Concorde was anyway an anomaly now. The 16 planes had become technological orphans. They had only just managed to come into existence by monopolising all the available investment and all the official attention, in the process killing off a whole range of other initiatives that might have been more fruitful and self-sustaining. And now they were messengers from a lost world: the world in which British high-tech industry had existed since the Second World War, one sustained by the decisions of grandee industrialists and Whitehall mandarins with an ideal of the public good. For all that time, there had been an assumption that each new generation of technology would be integrated into a great British stability, and infused by a changing but always recognisable British identity. When Michael Powell in A Canterbury Tale had shown a hawk rising from a pilgrim’s hand and turning into a Spitfire, it had seemed natural. When English Electric developed the RAF’s new jet interceptor, the Lightning – tested by Roly Beamont – it had seemed to fit easily into the ‘New Elizabethan’ spirit the newspapers were fond of perceiving in the 1950s. It had seemed natural that in the picture-postcard skies above green fields, young Mr de Havilland would be testing some smooth silver prototype, that the needle-nosed Fairey Delta would be setting an air-speed record. This world was gone by 1981, hit by shocks and strikes and stagnation. A Government had come to power that thought the whole system was bankrupt, in practice and, more significantly, in principle. Thatcherite Tories resolved to have no industrial policy – to let the cold wind of the market blow away the whole cobwebby structure. The pound was allowed to float free on the foreign exchanges, while Geoffrey Howe’s budgets squeezed inflation out of the economy by raising interest rates sky-high. The combination was lethal. Suddenly, as speculative money rushed into the country, the pound soared to $2.40. Firms faced phenomenally high costs at home, to produce goods which were then hopelessly uncompetitive on the world market. Firm after firm folded. It was the end of metal-bashing; it was the end of Britain’s history as a traditional industrial power. Whatever happened next technologically, it would have to be something quite different: the old game was over.
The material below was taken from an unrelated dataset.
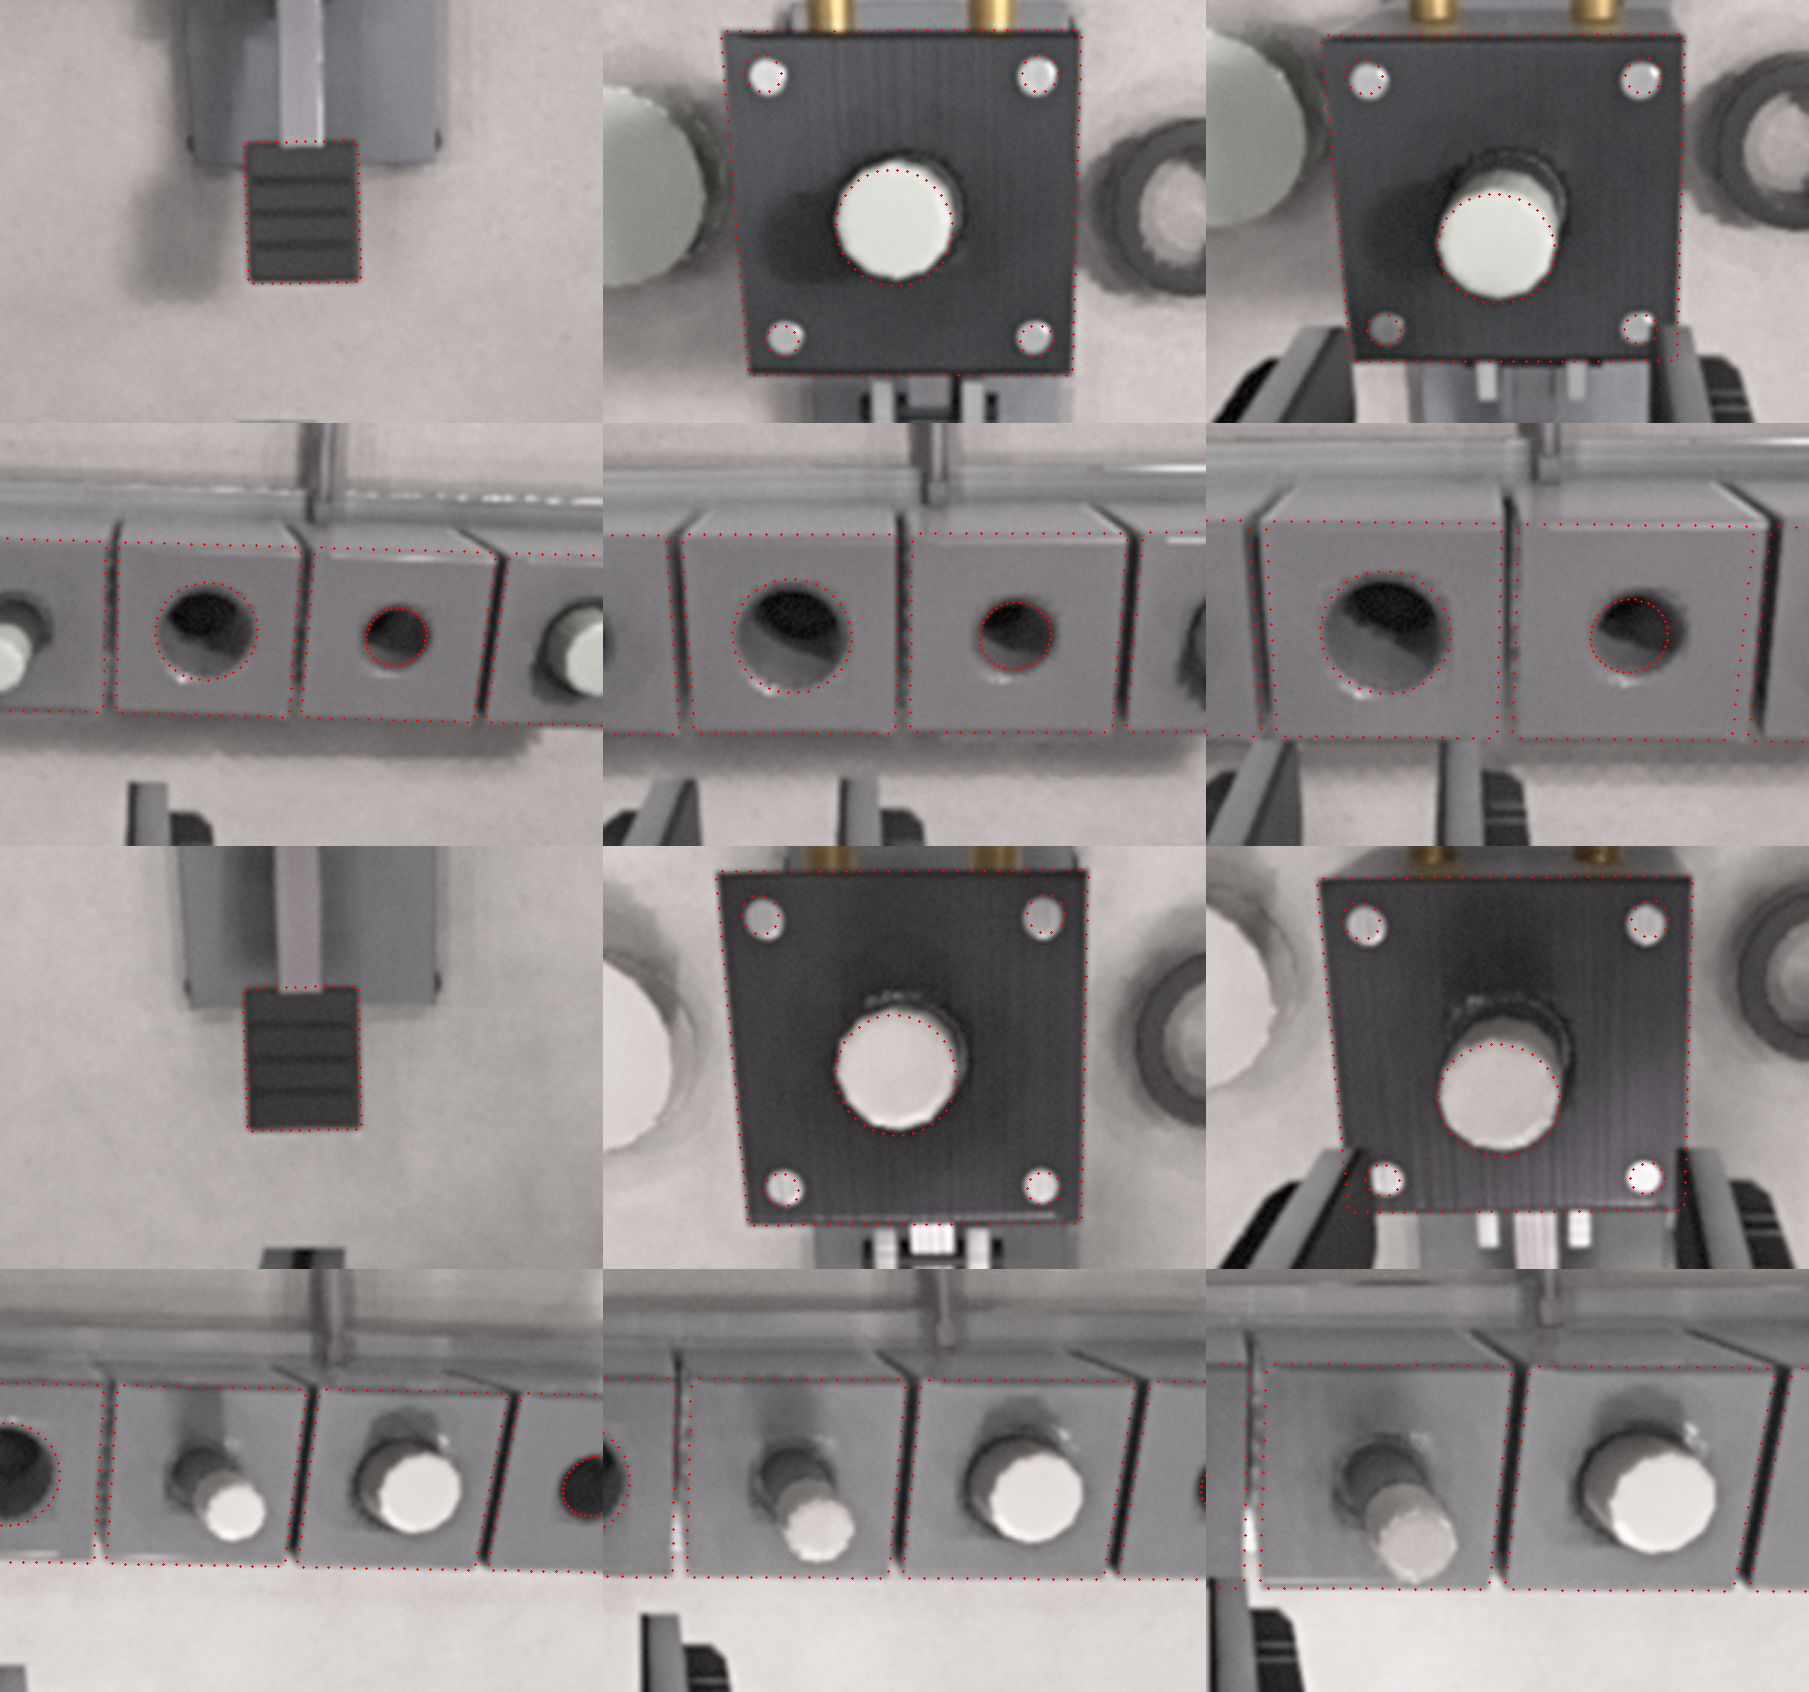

Concorde survived because it was the subject of a very unusual international treaty. Britain couldn’t get out of the Concorde Treaty without French approval; France couldn’t void it without Britain’s say-so. Back in 1962 the idea seems to have been to create a technological bond between Britain and France, even if de Gaulle would not agree to let Britain into the Common Market. It was a ploy that their successors cursed. Over the next twenty years, whenever British government ministers thought about escaping from Concorde’s insatiable need for money, they always got the same advice from their law officers: it would cost more to pay the damages the French would win at the Hague for breaking the Treaty than to go on with the aeroplane. It always seemed to be that way round: the British wanting out, the French wanting to keep going, in line with their wider policy of using Concorde to lead the development of their aerospace industry. While RAF Fairford remained a shabby military base, minimally adapted for flight development work, its counterpart facility at Toulouse became the nucleus of a giant new industrial complex. (It’s now the nerve centre of Airbus.)
The Select Committee had convened, and Concorde’s finances were back on the agenda, because at the Anglo-French summit in the spring of 1981 the French representatives had hinted, for the first time ever, that they might be willing to say goodbye to the shared albatross. At earlier sessions, the Committee members had been presented with a table estimating that the net cost of keeping Concorde in service until 1985 would be a predictably grim £56.7 million: their first report, published in March 1981, expressed concern that the figure might be even higher, and urged the Government to take advantage of the new French flexibility. In response, in July 1981, Norman Lamont, a minister at the Department of Industry, officially announced that a survey was underway of the relative costs of three different options: (1) immediate cancellation; (2) gradual rundown over a two to three-year period; (3) indefinite continuation. At a follow-up meeting with President Mitterrand’s officials in October, the French formally objected to option (1), so the survey concentrated on comparing (2) and (3). ‘Indefinite continuation’ in civil service language is a phrase which already has the cool kiss of death planted on its brow. It implies deeply undesirable things, such as ‘unlimited demand on public resources’. When the MPs met again in December they expected to roast Lamont for the sin of considering (3) at all. It was settled in their minds that Concorde’s fate was to be option (2); that, after a decent period of study and quiet Anglo-French diplomacy, the long nightmare would be over at last. No unexpected outside party was going to ride to the financial rescue now. The last person who might actually have bought a couple of Concordes at the asking price, the Shah of Iran, had died in exile the year before. Federal Express had opened negotiations to lease two of BA’s Concorde fleet for use as blue-riband, top-of-the range, supersonic parcel-carriers; but it became clear to Lamont and Co that Fed Ex wanted the Government to pay Concorde’s support costs for as long as the company chose to keep up the arrangement.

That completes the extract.